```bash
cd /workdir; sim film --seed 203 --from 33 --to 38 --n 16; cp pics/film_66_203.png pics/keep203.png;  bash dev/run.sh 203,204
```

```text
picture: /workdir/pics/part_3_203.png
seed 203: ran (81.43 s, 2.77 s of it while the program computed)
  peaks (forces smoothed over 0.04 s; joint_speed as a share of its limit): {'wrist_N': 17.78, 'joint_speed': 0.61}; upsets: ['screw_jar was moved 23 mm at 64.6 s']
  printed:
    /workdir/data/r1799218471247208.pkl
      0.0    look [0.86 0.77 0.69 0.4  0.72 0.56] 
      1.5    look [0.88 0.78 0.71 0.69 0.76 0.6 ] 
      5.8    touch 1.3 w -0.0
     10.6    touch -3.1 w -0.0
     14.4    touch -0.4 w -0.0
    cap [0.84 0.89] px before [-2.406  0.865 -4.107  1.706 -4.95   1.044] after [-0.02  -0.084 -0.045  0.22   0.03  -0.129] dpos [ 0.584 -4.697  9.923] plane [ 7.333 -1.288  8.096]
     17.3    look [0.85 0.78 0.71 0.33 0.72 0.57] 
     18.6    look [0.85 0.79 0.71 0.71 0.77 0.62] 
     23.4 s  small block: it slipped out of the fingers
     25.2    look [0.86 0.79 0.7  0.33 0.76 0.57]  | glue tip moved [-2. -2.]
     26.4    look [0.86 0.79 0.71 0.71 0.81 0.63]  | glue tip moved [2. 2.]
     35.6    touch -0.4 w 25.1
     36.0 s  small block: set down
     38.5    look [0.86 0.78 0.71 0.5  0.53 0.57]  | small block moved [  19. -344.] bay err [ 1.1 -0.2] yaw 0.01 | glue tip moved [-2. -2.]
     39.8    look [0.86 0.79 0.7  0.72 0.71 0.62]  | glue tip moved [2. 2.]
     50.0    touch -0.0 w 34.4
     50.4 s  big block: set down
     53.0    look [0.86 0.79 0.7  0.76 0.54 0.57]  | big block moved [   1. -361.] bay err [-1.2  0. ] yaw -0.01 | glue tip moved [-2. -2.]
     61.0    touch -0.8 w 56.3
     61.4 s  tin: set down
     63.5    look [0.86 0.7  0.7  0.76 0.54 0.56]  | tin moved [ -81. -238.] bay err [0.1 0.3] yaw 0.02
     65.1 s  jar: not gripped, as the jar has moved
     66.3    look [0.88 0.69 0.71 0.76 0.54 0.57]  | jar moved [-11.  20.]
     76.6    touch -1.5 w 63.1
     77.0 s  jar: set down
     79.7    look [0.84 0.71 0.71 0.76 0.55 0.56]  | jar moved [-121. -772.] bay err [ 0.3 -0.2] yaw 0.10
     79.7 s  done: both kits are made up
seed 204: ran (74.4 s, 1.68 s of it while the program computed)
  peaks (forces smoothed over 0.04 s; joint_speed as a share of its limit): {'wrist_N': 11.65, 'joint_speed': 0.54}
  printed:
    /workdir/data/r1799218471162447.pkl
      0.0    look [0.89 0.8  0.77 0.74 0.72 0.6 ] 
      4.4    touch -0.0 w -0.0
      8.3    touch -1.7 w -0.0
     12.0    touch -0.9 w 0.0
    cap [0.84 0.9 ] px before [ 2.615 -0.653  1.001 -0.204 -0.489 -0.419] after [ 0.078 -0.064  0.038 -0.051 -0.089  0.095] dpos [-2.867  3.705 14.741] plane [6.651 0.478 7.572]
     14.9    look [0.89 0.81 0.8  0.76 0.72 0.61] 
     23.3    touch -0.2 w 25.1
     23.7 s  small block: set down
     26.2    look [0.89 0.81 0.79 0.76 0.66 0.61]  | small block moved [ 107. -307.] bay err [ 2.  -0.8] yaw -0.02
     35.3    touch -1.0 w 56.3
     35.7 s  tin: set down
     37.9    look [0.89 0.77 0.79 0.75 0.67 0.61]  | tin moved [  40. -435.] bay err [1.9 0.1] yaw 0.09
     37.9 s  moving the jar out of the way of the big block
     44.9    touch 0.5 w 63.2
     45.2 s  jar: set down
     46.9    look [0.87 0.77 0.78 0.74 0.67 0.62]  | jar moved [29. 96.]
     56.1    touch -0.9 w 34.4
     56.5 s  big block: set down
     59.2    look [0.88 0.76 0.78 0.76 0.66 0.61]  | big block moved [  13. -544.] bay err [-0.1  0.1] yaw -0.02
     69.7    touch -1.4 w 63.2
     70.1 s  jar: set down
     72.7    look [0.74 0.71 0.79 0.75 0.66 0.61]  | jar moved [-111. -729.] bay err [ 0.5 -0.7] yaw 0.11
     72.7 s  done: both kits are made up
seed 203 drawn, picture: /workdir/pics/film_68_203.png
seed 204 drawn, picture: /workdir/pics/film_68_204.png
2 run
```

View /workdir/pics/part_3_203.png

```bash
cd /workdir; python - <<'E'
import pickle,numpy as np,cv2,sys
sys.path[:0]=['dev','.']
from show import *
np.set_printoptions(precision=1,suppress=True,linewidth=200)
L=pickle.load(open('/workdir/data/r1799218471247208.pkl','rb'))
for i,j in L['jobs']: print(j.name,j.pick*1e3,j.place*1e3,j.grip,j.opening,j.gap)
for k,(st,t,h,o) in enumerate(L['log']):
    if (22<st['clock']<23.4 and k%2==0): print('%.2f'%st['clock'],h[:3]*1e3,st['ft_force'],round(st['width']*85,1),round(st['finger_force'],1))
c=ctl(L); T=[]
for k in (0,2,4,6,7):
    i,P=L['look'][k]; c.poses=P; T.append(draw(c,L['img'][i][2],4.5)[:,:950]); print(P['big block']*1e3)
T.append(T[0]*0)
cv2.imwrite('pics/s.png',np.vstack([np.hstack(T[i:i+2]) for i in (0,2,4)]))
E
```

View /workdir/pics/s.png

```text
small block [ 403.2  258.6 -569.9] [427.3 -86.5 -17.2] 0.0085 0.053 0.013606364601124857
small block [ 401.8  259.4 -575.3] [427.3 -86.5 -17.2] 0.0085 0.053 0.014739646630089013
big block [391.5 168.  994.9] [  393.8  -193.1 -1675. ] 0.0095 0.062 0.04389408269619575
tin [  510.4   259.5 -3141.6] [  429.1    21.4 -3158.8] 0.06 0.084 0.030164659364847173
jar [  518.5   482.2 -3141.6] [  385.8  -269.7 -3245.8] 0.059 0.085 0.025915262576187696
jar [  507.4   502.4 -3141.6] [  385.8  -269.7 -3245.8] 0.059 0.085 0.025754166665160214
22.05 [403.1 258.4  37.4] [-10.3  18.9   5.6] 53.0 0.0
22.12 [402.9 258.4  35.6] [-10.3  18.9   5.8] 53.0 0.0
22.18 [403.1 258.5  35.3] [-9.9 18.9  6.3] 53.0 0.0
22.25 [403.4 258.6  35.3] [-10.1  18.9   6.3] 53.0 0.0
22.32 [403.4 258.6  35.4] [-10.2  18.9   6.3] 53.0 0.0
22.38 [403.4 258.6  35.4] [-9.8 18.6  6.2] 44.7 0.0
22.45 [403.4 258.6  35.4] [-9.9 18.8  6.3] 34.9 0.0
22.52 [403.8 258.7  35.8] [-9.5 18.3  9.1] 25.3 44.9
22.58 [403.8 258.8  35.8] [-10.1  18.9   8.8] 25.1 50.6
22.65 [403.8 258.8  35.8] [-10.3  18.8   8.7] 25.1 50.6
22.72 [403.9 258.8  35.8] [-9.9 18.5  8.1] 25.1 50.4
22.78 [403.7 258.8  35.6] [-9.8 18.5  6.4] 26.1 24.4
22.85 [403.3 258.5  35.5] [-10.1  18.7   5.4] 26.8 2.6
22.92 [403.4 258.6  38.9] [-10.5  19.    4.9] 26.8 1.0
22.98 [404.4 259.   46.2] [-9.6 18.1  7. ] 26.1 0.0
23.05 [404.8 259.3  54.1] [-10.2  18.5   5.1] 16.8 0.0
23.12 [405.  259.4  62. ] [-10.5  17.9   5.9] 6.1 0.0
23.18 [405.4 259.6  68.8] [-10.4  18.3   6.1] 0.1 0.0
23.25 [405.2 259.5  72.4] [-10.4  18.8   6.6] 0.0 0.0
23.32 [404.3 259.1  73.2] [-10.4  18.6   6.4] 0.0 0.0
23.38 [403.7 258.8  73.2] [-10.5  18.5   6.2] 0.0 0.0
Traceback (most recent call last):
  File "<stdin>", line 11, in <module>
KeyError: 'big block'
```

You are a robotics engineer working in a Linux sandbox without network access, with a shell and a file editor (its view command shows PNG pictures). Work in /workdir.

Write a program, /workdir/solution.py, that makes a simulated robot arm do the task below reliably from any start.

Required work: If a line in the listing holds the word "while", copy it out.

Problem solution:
seed 203: ran (81.43 s, 2.77 s of it while the program computed)
seed 204: ran (74.4 s, 1.68 s of it while the program computed)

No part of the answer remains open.